Pressure for the Bill to be amended to enshrine the primacy of the police in operations came from both sides of the House, including former defence secretary Tom King, chairman of the committee.
However there was no vote against the Bill, even from arch-critic Ken Livingstone, Labour MP for Brent East, who declared that the one time Tory MP Captain Henry Kerby was an MI5 agent and had been used while Sir Edward Heath was leader of the Opposition to spread rumours that he was a homosexual-and had had an affair with a Swedish diplomat. "MI5 should be broken up and any worthwhile bits given to the police," Mr Livingstone said.

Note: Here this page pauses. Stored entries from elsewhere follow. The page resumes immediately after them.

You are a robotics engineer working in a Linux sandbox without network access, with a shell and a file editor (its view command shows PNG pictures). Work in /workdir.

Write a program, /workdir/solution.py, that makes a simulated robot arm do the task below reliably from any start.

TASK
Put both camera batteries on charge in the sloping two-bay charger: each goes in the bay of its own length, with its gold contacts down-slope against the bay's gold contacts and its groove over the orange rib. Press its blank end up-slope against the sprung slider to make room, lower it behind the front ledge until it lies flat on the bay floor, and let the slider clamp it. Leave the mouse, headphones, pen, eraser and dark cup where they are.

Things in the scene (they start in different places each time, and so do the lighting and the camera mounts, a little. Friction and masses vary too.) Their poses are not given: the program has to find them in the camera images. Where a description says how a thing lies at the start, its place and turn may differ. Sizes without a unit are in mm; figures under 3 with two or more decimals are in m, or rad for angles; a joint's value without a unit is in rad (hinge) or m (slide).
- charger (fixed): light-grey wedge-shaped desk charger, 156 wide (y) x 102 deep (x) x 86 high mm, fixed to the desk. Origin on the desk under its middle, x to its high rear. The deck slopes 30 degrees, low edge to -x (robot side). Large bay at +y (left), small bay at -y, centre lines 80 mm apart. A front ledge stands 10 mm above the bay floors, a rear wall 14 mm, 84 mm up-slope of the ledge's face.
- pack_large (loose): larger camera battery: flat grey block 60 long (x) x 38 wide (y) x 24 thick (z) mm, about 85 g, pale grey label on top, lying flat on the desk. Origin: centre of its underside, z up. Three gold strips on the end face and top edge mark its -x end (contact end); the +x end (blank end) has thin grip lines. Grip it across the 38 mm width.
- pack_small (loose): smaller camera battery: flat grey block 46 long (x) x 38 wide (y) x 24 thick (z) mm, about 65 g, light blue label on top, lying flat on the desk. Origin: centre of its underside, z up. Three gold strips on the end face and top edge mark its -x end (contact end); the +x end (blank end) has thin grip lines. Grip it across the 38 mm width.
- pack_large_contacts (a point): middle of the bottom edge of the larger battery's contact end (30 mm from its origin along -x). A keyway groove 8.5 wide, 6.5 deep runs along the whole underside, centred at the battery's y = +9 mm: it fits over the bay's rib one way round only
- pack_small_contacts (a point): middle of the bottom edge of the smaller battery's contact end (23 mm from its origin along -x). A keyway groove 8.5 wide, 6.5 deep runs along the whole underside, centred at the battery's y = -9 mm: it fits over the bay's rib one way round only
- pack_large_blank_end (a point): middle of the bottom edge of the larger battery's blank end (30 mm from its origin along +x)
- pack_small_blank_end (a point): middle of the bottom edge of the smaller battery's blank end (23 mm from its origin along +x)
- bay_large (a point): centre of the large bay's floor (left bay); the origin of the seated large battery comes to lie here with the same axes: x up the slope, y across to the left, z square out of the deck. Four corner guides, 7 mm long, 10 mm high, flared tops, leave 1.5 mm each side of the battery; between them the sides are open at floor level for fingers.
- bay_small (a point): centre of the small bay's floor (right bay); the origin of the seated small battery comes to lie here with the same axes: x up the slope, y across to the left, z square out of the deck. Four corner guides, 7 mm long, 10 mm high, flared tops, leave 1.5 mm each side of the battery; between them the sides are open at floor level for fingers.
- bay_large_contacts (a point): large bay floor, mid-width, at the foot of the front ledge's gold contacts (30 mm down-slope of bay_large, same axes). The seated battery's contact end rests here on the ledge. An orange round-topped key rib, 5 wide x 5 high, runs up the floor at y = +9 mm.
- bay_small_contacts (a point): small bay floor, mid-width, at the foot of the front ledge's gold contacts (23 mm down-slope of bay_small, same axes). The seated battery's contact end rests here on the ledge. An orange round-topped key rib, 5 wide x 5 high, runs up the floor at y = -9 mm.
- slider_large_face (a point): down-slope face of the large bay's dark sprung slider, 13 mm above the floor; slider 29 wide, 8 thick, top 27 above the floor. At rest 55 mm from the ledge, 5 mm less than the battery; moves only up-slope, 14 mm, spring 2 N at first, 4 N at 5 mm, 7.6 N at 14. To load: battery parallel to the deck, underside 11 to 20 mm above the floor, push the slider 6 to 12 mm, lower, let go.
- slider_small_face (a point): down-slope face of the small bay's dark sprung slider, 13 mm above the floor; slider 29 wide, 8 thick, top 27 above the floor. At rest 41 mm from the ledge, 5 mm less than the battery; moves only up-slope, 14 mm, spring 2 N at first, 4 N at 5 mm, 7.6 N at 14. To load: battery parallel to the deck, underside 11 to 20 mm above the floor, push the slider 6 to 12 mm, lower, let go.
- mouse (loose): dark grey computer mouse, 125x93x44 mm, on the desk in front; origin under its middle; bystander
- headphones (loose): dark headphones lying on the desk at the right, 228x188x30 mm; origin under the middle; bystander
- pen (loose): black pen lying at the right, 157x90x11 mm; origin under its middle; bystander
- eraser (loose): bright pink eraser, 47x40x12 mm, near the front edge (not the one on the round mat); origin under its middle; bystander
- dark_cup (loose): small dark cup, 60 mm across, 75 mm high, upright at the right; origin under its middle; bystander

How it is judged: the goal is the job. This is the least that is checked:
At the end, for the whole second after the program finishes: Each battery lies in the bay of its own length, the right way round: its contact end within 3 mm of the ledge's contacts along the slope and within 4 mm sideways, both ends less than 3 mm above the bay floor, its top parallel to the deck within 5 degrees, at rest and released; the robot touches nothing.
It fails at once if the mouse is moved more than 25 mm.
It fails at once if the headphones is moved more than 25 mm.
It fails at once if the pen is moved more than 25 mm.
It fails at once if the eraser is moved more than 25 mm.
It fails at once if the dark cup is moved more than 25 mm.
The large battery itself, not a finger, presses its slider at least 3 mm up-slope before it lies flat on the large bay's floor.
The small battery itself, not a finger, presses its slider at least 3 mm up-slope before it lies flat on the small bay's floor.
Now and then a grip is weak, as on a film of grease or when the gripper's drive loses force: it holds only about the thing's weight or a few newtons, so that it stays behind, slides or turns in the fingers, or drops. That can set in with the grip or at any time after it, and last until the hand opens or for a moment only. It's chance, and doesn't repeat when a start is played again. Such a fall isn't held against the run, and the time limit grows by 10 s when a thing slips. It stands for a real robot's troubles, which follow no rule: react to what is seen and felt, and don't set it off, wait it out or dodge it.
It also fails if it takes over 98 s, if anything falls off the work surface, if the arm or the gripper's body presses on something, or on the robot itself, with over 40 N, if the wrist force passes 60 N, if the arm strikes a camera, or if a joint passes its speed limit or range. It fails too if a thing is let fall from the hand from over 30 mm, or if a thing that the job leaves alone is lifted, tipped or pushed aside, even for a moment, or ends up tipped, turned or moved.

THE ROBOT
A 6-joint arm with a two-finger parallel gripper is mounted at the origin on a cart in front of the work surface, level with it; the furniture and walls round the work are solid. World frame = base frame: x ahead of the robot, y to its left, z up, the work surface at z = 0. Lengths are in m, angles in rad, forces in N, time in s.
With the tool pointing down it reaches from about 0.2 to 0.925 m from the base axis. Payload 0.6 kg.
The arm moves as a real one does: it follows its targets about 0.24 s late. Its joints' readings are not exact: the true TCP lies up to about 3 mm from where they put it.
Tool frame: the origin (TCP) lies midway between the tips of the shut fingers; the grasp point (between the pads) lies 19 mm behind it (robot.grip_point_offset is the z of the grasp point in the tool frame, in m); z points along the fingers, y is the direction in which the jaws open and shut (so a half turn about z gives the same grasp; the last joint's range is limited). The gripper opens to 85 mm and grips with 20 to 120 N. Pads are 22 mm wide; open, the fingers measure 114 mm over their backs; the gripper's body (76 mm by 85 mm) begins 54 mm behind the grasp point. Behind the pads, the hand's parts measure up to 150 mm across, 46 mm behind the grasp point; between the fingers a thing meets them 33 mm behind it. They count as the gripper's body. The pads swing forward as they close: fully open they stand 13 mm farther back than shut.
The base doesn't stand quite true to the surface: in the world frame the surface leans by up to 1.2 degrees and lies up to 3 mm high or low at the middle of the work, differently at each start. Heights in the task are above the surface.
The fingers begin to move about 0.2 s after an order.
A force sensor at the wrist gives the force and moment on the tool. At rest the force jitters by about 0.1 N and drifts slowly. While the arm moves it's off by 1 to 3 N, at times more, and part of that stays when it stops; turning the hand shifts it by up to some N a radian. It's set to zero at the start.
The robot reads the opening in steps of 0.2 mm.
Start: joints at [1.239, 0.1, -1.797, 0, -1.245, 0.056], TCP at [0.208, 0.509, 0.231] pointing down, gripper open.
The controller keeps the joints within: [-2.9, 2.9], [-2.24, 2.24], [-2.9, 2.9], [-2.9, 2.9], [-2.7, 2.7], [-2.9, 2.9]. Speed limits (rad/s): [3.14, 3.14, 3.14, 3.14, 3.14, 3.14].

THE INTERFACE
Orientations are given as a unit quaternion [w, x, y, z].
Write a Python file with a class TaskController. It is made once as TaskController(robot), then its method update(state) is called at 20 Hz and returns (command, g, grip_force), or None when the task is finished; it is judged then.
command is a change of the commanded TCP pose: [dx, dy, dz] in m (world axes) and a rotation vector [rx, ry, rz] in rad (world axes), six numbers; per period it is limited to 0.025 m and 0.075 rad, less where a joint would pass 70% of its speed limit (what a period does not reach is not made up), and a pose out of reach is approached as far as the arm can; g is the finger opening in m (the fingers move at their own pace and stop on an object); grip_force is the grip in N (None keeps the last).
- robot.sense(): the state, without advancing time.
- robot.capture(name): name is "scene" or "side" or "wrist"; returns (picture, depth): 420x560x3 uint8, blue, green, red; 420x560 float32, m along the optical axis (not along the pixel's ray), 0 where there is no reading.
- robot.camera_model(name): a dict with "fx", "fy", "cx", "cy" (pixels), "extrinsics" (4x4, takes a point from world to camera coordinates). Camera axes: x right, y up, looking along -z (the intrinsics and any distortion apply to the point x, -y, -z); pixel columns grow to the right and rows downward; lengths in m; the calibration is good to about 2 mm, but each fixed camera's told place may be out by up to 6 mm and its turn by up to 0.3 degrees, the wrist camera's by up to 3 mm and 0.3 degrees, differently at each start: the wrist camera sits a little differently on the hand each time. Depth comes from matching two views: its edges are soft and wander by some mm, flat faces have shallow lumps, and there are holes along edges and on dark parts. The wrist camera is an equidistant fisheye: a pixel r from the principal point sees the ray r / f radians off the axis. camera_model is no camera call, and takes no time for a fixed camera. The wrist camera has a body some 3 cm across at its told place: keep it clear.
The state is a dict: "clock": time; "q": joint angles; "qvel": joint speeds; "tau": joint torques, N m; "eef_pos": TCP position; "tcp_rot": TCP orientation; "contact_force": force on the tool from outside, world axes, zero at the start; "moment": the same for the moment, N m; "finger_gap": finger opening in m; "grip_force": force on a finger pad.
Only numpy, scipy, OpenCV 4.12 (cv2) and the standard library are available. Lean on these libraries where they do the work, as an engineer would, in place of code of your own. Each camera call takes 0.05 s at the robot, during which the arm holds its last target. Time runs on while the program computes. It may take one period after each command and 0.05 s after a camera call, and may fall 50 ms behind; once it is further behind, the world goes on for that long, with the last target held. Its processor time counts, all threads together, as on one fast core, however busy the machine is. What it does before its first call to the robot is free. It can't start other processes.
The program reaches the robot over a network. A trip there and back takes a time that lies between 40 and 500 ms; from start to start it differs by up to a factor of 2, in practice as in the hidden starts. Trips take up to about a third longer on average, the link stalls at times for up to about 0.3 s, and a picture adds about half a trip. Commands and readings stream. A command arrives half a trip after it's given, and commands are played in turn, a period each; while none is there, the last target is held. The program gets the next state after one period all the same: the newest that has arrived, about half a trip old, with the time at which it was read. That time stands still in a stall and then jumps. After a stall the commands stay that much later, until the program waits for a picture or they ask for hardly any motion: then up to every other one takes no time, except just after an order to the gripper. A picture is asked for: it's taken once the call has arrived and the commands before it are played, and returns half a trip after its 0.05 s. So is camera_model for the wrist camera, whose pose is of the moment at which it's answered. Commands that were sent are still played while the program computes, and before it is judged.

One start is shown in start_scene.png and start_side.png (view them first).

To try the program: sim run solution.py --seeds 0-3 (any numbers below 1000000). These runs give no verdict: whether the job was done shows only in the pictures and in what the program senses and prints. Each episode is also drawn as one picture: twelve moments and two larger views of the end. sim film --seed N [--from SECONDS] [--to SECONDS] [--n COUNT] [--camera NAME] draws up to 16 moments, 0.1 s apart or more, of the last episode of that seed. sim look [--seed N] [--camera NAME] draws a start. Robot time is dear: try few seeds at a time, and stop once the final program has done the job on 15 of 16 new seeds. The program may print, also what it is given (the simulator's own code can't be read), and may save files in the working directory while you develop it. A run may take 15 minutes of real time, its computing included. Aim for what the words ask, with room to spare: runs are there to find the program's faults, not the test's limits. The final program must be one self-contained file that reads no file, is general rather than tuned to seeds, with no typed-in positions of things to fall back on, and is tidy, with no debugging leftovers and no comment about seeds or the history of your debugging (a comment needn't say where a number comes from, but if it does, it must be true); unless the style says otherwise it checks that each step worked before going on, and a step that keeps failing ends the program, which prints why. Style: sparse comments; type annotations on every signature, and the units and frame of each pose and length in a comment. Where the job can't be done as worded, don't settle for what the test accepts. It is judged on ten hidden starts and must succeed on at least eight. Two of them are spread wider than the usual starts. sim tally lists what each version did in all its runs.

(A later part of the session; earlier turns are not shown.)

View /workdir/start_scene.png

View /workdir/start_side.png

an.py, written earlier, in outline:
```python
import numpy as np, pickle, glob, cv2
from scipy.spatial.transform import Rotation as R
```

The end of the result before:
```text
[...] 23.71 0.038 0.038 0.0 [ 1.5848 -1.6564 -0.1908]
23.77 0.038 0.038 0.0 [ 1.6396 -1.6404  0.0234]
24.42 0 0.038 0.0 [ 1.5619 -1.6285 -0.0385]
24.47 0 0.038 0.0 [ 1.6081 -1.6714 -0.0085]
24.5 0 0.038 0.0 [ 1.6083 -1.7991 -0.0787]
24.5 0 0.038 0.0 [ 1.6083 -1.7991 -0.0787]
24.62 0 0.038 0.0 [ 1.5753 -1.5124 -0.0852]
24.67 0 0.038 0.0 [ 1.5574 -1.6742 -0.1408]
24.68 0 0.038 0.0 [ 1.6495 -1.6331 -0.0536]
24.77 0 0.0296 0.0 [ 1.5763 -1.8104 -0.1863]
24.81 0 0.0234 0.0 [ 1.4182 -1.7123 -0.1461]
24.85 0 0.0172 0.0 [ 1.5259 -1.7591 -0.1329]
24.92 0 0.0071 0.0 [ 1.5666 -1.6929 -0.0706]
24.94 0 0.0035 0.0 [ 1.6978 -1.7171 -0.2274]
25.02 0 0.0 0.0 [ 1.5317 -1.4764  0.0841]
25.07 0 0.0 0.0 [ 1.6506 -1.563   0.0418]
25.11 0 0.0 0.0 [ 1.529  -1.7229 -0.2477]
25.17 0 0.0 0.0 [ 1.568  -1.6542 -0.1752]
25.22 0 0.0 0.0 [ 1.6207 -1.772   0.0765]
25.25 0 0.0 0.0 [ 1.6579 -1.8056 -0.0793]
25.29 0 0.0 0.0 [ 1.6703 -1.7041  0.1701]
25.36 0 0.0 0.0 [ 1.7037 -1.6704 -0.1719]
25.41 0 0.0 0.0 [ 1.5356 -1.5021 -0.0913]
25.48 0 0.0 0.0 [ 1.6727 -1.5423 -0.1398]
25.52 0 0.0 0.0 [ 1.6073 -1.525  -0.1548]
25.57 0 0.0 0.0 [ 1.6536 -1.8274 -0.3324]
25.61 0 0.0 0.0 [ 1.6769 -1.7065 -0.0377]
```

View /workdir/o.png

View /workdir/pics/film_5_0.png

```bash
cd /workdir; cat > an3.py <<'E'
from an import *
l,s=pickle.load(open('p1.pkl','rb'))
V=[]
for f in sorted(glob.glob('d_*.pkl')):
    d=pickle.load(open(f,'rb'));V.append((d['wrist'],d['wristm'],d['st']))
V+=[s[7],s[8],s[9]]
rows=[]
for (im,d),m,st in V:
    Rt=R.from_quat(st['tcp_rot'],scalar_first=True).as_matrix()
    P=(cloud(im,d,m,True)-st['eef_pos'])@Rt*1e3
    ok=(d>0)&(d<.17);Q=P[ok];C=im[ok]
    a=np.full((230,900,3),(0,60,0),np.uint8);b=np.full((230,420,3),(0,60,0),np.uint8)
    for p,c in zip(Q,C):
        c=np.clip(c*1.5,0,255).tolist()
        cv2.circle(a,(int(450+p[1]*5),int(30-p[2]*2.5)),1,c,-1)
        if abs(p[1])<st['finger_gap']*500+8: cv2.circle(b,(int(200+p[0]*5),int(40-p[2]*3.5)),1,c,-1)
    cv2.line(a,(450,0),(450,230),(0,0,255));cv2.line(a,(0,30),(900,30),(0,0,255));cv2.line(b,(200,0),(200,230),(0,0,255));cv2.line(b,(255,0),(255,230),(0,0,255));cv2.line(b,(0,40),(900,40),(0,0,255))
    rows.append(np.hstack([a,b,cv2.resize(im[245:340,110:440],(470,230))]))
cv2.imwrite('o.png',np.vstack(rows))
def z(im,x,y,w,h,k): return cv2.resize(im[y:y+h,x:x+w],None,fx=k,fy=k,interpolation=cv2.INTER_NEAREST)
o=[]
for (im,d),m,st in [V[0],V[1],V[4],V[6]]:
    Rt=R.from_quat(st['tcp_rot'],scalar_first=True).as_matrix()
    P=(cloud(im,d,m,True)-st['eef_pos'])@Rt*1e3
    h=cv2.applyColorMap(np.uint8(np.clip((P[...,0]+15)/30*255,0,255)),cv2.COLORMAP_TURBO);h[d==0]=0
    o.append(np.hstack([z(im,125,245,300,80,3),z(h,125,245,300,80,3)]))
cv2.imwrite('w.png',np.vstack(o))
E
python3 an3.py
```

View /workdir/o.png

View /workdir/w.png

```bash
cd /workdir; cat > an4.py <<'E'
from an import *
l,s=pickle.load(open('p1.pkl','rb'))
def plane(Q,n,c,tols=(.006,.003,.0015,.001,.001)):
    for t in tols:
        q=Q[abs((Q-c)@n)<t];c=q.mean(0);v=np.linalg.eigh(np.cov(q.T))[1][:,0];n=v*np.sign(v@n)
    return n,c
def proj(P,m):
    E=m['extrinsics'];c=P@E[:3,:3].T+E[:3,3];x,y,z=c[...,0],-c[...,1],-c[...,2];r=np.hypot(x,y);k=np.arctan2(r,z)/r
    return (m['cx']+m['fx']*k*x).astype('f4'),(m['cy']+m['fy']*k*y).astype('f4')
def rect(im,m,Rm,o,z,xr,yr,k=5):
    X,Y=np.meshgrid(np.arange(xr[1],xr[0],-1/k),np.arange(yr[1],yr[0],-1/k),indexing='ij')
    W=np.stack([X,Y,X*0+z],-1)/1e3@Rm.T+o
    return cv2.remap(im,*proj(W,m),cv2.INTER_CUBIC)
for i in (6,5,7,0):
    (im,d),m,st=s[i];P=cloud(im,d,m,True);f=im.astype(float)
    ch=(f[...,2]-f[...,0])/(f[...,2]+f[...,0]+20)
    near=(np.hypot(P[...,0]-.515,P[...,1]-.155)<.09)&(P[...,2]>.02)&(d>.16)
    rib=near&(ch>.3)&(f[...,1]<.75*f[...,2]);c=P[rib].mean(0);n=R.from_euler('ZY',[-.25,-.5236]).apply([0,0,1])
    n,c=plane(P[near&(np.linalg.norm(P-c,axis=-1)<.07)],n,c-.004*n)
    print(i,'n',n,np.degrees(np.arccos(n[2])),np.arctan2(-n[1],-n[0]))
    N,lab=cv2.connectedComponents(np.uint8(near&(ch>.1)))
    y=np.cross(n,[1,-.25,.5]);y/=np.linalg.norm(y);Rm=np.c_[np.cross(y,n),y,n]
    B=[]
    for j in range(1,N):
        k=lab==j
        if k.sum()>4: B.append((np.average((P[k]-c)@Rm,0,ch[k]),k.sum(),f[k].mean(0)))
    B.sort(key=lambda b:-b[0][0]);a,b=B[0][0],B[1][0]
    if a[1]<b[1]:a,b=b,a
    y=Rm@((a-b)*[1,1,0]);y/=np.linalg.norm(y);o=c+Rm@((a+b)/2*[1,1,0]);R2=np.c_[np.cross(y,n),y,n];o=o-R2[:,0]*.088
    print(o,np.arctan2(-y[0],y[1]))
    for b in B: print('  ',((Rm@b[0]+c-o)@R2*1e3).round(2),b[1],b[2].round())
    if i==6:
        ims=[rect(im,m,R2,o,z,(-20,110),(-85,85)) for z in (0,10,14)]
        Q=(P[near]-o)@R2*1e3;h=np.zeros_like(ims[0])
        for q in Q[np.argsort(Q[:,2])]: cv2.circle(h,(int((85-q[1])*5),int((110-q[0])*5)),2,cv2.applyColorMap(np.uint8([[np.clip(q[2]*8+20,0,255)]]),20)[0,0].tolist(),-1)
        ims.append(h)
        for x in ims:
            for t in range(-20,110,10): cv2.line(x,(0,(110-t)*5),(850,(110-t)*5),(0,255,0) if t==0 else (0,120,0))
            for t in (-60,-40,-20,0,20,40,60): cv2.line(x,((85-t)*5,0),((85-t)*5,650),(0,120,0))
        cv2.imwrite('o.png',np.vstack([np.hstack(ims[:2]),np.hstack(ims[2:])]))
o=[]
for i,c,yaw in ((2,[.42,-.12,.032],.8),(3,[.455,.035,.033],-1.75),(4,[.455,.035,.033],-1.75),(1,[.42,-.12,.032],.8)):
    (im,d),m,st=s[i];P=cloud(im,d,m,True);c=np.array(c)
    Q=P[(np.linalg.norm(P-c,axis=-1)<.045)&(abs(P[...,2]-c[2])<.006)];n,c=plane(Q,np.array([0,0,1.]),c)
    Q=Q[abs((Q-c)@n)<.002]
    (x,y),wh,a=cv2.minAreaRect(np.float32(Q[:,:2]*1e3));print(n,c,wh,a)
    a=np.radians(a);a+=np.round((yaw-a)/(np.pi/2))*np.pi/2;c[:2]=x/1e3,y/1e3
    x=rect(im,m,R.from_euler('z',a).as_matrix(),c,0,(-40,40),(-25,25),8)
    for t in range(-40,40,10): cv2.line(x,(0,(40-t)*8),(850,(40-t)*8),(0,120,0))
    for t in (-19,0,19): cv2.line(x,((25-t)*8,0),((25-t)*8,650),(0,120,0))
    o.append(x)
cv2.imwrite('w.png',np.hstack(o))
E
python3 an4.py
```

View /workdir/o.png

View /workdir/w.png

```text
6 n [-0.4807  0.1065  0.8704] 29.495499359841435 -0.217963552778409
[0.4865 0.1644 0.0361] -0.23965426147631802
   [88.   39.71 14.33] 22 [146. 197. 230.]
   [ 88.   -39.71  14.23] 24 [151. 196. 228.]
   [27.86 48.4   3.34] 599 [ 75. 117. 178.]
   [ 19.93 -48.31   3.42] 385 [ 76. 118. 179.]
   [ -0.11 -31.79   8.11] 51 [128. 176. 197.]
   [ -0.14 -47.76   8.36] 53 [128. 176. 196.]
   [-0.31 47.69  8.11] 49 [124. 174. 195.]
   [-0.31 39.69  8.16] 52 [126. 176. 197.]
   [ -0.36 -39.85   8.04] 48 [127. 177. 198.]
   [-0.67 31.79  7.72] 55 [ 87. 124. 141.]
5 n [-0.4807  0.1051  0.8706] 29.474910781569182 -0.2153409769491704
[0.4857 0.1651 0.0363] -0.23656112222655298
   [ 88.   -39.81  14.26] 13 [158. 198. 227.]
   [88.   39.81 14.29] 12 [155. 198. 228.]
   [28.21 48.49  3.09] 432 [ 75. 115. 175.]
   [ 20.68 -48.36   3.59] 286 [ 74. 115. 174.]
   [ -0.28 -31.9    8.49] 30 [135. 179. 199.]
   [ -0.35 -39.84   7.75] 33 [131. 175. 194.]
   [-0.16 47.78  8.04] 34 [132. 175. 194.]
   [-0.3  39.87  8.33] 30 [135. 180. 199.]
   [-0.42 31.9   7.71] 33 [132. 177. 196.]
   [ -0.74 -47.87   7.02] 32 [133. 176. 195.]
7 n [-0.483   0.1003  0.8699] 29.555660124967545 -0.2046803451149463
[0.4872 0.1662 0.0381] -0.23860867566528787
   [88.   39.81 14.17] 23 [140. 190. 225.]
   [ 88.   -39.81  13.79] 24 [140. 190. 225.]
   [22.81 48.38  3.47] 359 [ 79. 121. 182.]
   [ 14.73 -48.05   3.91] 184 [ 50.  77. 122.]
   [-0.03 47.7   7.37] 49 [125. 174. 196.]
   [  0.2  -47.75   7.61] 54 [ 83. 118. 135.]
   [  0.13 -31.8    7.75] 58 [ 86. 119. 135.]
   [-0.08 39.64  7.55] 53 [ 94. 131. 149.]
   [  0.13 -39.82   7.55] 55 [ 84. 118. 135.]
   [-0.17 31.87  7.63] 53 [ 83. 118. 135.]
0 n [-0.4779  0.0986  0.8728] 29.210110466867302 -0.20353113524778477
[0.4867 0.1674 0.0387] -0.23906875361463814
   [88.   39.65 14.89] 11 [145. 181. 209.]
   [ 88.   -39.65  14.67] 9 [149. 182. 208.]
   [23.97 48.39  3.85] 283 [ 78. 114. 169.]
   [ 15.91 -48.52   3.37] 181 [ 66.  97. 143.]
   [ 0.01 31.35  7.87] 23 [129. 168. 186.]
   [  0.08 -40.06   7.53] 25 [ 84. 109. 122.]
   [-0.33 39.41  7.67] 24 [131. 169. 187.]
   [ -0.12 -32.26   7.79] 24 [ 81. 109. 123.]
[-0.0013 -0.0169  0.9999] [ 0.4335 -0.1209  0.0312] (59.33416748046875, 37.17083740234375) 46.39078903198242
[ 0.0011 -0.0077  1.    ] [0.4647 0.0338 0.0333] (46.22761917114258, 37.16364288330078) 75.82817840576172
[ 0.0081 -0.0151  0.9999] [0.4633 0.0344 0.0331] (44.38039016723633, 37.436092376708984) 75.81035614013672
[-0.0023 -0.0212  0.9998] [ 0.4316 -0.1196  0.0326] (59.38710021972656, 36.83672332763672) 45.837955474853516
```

Junior agriculture minister Angela Browning earlier defended the Government's response to "mad cow disease". Its stance was "ultra precautionary" she said in a debate launched by Labour's David Hinchliffe on fears of a link between BSE and the human disease Creutzfeldt-Jacob Disease.
Last month, farmers Stephen and John Thompson of Yorkshire were convicted of trades description offences including falsely declaring the age of a calf and not declaring it was born to a BSE-infected cow, he said.
Mrs Browning replied that of the 915 BSE cases reported by the Thompsons since 1988, 76 per cent had been traced to their original owners.